サポニン

サポニンとは、高麗人参で最も注目されている有効成分です。
ギリシャ語で泡立つものという意味があり、その名の通り水に溶け出すと細かい泡を発生させます。
植物の根に多く含まれる成分ですが、高麗人参に含まれるサポニンの量と種類は群を抜いていて、人参サポニン(ジンセノサイド)とも呼ばれています。

人参サポニンの特徴は、副作用の心配が少ないことです。
サポニンは適量であれば抗菌、殺菌作用の効果がありますが、多量に摂取すると、溶血や習慣性などの悪影響を及ぼす危険があります。
しかし、人参サポニンは毒性を持たない特有の有効成分なので、高麗人参は安心して長期間摂取することができるのです。

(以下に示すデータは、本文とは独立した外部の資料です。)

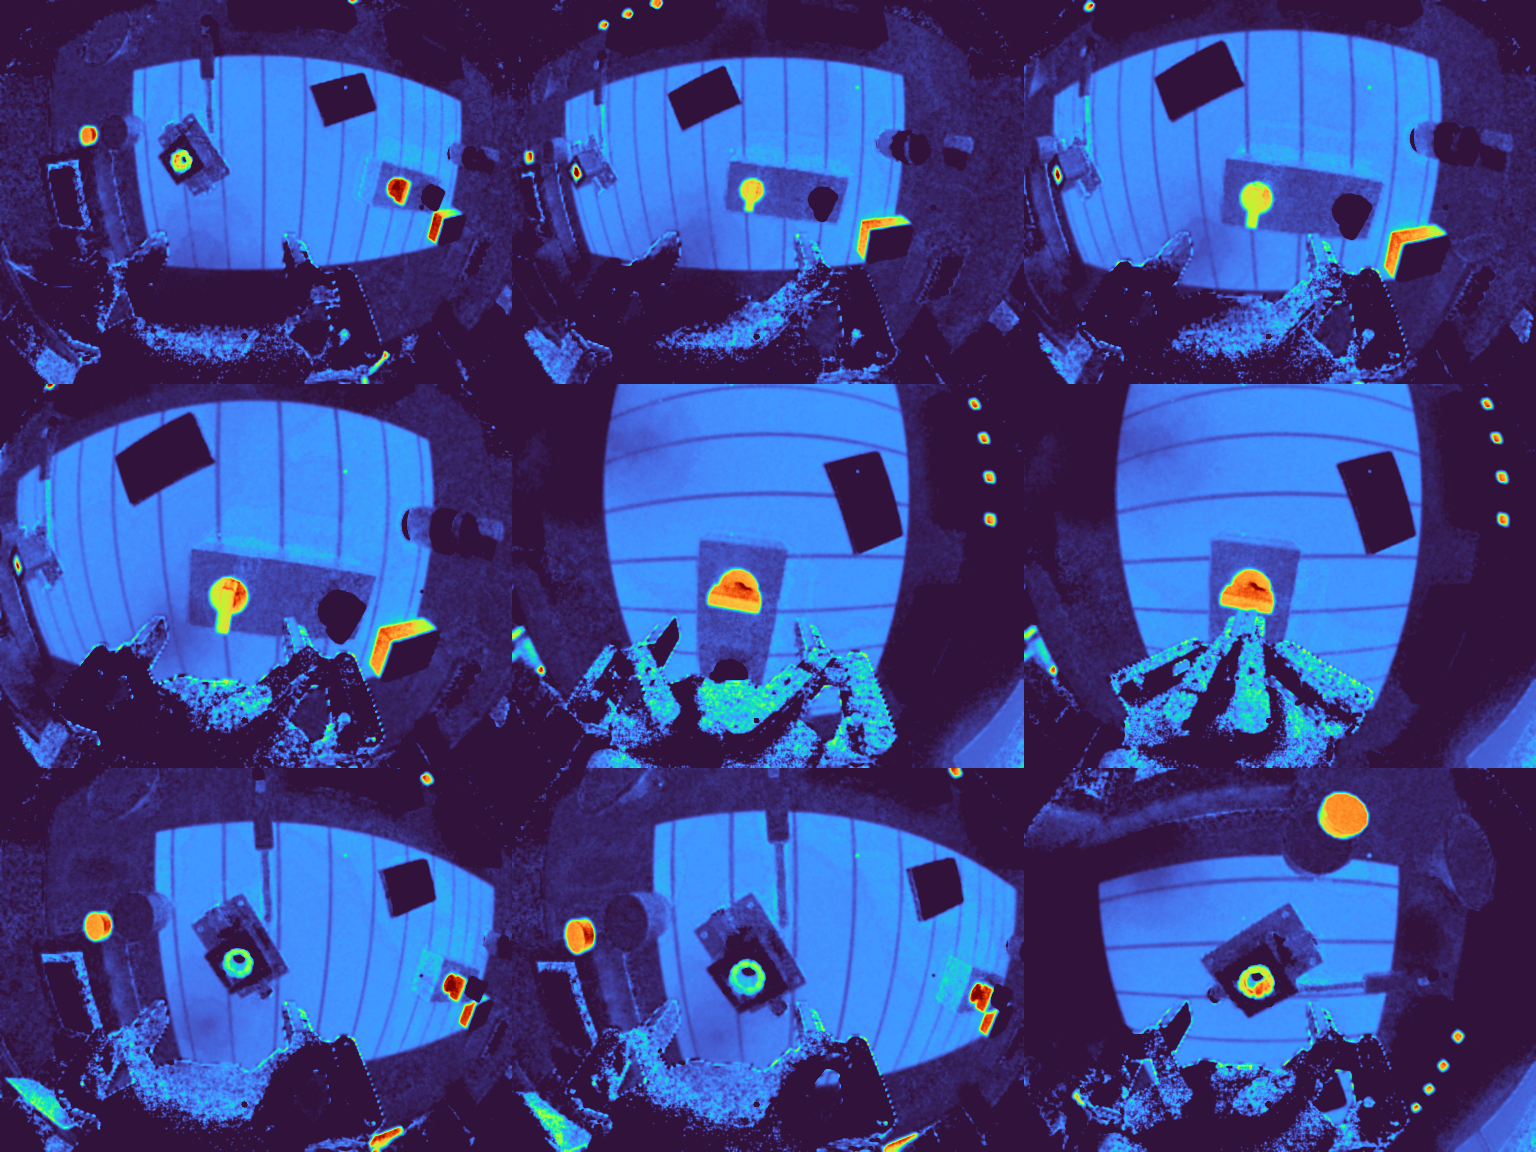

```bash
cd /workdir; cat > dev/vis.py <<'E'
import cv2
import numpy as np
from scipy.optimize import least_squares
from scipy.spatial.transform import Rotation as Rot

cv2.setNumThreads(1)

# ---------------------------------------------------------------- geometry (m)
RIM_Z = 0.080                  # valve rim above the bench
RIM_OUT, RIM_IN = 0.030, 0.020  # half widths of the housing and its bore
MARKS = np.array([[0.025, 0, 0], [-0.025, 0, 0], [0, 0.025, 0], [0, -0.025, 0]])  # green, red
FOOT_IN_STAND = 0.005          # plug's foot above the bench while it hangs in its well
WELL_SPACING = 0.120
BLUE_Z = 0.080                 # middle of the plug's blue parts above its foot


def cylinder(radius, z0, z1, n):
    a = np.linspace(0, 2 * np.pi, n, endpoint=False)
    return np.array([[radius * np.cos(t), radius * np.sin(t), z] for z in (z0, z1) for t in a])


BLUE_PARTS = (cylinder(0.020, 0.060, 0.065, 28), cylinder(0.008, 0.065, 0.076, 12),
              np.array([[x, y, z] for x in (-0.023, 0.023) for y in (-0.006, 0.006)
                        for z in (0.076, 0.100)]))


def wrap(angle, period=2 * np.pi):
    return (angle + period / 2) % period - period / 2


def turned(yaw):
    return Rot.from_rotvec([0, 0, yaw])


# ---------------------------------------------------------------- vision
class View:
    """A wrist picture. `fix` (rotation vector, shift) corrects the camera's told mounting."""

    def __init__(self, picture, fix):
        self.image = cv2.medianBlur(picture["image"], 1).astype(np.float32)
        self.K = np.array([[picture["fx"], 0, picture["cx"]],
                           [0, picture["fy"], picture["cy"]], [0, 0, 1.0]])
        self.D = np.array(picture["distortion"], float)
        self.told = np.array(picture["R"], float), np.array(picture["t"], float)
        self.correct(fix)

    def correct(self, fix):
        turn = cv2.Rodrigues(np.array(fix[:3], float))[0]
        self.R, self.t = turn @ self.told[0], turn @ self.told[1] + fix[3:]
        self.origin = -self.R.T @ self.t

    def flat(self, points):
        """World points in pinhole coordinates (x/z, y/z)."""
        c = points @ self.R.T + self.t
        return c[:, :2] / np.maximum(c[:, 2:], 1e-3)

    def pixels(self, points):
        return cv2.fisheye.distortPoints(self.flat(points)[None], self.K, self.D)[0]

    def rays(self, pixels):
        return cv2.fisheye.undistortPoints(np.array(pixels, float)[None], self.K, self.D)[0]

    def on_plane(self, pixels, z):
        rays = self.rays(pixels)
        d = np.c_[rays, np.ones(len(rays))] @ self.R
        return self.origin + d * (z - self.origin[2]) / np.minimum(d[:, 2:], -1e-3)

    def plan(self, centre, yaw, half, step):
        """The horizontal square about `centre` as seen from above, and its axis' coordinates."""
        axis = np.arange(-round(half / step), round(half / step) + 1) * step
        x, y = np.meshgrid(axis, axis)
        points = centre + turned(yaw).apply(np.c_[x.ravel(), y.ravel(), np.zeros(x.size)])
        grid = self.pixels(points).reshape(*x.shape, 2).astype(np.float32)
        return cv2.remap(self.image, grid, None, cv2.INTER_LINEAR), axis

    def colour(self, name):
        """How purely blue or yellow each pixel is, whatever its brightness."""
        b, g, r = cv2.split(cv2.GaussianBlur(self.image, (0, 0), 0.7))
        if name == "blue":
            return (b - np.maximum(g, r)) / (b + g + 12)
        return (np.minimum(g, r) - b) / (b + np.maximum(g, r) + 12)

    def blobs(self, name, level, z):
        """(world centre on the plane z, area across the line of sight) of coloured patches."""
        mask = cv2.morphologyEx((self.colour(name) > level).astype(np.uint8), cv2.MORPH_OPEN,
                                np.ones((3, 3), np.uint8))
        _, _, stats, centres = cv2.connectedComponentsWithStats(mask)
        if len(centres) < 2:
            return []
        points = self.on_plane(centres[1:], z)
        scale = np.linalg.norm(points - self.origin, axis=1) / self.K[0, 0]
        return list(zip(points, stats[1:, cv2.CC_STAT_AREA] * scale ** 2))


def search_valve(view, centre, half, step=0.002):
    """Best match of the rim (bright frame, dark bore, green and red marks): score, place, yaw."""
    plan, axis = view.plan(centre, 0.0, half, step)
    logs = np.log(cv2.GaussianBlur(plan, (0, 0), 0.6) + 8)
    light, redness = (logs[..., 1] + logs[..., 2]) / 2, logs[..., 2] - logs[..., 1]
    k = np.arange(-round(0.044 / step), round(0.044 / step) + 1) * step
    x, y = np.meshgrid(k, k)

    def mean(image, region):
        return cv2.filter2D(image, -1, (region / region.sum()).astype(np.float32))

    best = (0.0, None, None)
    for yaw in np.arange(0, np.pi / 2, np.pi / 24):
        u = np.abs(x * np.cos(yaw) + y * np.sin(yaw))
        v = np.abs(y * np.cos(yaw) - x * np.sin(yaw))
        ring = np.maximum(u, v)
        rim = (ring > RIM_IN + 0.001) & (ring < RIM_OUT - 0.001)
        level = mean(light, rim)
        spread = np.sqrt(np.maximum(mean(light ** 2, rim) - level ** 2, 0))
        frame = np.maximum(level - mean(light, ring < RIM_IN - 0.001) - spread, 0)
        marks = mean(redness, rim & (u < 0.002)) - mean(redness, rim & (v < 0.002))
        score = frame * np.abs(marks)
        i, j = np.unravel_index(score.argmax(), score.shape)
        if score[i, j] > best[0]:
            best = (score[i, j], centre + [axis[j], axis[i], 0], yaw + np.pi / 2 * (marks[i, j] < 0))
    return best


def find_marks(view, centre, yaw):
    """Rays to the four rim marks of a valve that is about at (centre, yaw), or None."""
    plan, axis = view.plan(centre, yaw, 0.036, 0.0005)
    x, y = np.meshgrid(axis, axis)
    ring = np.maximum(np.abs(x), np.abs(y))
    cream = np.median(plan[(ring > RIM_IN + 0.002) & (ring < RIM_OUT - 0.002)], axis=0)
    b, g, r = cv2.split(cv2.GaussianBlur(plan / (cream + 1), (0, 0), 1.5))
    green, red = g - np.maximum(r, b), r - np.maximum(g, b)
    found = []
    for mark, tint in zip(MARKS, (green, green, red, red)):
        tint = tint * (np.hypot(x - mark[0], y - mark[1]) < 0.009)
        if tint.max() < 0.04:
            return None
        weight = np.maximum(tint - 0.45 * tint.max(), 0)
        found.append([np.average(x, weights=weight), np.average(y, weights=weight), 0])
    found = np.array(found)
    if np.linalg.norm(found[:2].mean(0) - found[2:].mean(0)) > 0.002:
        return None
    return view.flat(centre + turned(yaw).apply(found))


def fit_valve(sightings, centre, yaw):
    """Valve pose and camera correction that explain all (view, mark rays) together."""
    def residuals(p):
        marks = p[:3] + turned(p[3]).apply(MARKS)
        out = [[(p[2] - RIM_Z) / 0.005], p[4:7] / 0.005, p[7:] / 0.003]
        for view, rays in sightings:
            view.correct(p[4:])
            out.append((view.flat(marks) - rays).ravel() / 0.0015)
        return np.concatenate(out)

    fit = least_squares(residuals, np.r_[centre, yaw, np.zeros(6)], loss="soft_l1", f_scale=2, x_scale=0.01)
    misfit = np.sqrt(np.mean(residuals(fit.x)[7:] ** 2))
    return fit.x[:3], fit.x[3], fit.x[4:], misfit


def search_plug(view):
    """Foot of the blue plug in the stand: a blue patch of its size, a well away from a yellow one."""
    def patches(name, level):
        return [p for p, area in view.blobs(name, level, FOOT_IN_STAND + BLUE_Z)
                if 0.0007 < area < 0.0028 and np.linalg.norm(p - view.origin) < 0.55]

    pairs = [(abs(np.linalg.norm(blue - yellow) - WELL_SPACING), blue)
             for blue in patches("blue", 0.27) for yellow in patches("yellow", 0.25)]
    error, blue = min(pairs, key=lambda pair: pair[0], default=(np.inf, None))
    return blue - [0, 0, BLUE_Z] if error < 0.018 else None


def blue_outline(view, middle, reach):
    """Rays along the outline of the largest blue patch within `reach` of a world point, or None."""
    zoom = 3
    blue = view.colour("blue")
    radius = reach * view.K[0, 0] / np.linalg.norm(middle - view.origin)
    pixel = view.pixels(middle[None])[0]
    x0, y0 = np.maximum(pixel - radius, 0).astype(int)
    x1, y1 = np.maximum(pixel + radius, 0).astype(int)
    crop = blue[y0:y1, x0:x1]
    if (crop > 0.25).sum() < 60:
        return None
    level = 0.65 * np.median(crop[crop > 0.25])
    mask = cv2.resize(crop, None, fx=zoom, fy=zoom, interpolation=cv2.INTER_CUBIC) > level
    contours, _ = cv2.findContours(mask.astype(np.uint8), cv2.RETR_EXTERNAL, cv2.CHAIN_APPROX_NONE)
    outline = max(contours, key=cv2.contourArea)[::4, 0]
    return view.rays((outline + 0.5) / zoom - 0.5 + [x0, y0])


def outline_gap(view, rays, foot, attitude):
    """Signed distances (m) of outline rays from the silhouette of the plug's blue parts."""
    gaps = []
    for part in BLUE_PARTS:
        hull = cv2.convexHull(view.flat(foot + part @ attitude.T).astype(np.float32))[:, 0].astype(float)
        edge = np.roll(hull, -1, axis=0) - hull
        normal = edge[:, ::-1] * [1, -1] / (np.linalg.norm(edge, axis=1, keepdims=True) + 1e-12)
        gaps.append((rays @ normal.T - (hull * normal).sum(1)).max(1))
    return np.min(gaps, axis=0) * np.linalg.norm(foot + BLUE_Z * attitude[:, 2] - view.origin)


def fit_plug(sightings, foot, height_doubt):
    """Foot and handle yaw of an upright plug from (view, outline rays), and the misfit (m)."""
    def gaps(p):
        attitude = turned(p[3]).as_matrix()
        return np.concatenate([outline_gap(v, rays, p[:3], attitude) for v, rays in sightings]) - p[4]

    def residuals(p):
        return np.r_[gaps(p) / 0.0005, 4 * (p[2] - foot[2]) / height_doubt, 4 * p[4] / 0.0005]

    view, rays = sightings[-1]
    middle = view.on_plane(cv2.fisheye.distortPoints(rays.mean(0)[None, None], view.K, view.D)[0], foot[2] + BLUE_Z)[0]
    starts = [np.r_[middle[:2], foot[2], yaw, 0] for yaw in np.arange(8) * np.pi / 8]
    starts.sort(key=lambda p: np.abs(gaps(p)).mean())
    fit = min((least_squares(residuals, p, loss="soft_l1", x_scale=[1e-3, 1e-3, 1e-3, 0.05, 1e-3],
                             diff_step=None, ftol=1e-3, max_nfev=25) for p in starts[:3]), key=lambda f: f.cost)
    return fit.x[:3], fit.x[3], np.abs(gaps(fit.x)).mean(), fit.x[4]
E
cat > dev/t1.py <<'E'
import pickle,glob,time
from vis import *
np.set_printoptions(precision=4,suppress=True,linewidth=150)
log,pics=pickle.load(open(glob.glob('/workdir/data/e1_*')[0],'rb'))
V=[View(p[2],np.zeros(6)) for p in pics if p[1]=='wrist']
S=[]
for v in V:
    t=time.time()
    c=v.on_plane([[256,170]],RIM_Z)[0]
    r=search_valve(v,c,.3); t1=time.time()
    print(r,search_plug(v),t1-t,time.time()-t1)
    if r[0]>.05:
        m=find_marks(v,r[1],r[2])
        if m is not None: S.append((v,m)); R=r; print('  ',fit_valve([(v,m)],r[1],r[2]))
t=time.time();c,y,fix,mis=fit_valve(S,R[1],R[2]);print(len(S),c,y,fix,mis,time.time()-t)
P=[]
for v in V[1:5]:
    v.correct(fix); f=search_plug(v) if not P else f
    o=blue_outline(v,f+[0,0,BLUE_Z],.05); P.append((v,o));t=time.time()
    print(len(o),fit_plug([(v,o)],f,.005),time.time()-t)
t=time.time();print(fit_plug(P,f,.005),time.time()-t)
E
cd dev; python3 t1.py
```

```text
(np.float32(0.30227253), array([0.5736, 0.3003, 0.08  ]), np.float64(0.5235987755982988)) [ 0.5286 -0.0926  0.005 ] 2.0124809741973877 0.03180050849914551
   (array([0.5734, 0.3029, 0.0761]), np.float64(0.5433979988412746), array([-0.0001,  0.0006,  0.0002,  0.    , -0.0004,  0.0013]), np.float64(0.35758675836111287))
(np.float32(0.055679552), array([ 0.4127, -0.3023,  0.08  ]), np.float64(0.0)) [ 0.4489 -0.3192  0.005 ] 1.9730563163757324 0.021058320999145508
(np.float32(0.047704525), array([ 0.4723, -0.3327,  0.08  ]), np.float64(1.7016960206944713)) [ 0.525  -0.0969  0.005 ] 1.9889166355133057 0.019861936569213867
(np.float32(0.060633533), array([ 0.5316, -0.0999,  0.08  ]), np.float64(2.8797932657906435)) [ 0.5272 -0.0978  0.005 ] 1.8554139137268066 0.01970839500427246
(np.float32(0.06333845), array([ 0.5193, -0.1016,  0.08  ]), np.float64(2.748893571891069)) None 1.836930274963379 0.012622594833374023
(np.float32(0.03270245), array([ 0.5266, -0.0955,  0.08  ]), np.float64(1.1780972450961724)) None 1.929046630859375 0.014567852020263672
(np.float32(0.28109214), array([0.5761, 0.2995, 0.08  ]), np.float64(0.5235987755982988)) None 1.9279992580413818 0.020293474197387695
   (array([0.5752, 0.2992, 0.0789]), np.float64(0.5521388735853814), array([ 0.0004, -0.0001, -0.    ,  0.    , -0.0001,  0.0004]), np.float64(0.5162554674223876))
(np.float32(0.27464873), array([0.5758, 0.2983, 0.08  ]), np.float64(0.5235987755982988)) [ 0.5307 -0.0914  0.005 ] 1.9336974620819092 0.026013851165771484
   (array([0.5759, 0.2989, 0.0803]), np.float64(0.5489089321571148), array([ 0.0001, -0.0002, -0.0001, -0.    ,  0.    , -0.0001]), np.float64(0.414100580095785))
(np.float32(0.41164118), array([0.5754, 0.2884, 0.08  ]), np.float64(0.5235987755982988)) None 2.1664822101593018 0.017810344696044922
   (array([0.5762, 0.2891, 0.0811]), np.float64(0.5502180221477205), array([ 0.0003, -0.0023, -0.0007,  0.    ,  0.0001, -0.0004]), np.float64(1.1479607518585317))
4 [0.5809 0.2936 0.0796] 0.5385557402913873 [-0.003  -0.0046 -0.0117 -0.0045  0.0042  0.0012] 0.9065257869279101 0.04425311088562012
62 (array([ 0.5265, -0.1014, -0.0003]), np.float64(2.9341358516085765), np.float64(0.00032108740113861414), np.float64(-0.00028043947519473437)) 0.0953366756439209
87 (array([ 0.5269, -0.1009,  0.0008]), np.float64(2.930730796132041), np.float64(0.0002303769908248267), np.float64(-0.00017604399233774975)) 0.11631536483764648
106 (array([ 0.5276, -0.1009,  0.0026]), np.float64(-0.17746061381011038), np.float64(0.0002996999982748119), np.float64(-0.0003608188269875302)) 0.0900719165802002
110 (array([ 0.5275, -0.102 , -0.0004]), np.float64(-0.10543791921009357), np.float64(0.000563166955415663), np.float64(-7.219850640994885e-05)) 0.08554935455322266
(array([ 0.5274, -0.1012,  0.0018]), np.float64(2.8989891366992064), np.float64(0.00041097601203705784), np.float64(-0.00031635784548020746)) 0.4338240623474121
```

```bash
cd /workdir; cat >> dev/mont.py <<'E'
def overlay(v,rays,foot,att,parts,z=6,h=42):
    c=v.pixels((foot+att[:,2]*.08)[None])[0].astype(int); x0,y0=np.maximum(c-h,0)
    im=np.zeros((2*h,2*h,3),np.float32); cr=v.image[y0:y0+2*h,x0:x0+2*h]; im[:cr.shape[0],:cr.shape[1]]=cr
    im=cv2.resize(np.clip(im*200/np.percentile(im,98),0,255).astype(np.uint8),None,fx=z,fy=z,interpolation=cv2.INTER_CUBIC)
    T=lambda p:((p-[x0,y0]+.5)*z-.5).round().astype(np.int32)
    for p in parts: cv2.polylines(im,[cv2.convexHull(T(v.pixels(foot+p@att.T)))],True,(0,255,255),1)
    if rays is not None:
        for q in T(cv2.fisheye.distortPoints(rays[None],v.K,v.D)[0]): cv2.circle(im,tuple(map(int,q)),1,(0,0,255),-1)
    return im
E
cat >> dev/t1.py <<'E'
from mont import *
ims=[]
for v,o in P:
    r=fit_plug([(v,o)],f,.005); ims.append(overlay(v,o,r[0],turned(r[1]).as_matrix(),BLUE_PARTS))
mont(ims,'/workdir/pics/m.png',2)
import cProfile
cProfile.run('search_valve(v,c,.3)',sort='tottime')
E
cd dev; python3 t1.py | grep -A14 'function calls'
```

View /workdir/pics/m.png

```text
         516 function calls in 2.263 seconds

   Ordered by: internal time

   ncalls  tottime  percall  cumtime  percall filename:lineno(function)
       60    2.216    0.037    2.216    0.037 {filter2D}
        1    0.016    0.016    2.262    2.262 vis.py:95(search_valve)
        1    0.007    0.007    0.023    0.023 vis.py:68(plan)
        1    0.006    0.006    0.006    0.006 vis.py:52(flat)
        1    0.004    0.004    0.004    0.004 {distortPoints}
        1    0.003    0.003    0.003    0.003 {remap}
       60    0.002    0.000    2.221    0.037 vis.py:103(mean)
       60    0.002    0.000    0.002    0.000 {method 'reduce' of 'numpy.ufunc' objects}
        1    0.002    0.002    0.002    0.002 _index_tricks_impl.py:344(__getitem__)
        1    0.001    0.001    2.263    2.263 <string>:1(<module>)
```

そもそもサポニンとは、配糖体と呼ばれる化合物の一種で、糖と糖以外の物質(非糖質化合物)が結びついたものです。
この結びつく非糖質化合物の違いで、人参サポニンは3つに分類することができます。

1、プロトパナキサジオールを共通とするジンセノサイドRb1系
Rb1、Rb2、Rb3、Rc、Rd、Rh2

2、プロトパナキサトリオールを共通とするジンセノサイドRg1系
Re、Rf、Rg1、Rg2、Rh、20-SグルコジンセノサイドRf

3、オレアノールを共通とするジンセノサイドRo系
Ro

3つ目のオレアノール系は1種類しかありません。
つまり人参サポニンは、大きくRb1系とRg1系の2つのサポニン群に分けることができます。
この2つのサポニン群によって、高麗人参の薬理効果のほとんどが決められています。

そしてこの2つのサポニン群は対照的な作用を持っています。

まずRb1系のサポニン群は、中枢神経に抑制的に働きます。
興奮状態を鎮めて、精神を安定させる作用があり、不眠、イライラ、ストレスなどが解消されます。

次にRg1系のサポニン群は、中枢神経に興奮的に働きます。
滋養強壮や、疲労回復など、細胞を元気にさせる働きがあり、夏バテぎみの人や、疲れやすい人にはこちらが効果があります。

この対照的なサポニンのバランスがとれている高麗人参ほど、広範囲の薬効が期待できるということになります。